A court in Rome said that a Vatican
prelate, a former Italian spy and a financial broker - each
jailed for allegedly trying to smuggle 20 million euros into
Italy - displayed "marked criminal behavior" and "common
ruthlessness" in its assessment Wednesday of a decision not to
release them.
Giovanni Maria Zito, a recently transferred agent in the
AISI domestic intelligence agency, financial broker Giovanni
Carenzio and Monsignor Nunzio Scarano were detained June 28 in a
probe over allegations they conspired to try to secretly
repatriate the cash from Switzerland, allegedly the fruit of tax
evasion by a family close to the prelate.
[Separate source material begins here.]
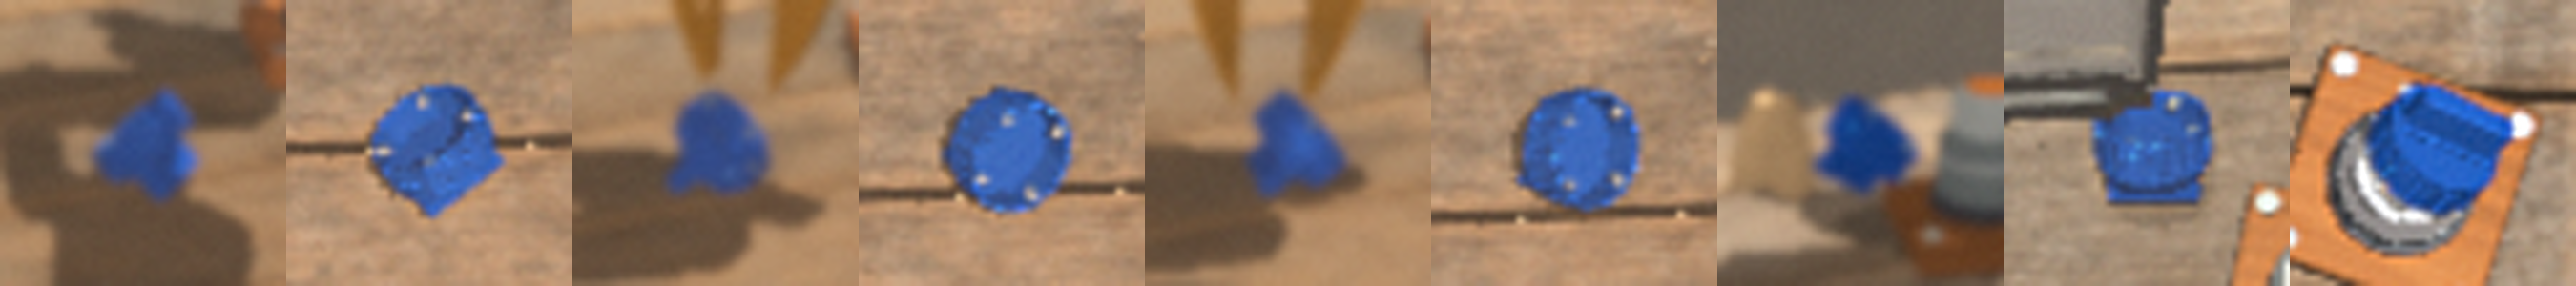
A judge rejected their request earlier this month to move
to house arrest.
In its assessment of that decision, the court said the
three showed the tendency to "manage people, institutions and
things for their own personal gain".
The arrests have been linked by the Italian media to past
probes into alleged irregularities at the Vatican Bank, IOR,
creating a thorn in the side of Pope Francis who has shown
eagerness to get the Vatican on the 'white list' of countries
with unimpeachable credentials by working with the Council of
Europe's Moneyval anti-money-laundering agency.
In its latest effort at transparency, IOR announced
Wednesday it had launched a new Internet site where it will
publish its annual balance sheet.
In a letter to the pope made public last week, Scarano
claimed he was innocent, pointing the finger at his bosses and
unnamed high-ranking cardinals he says protected them.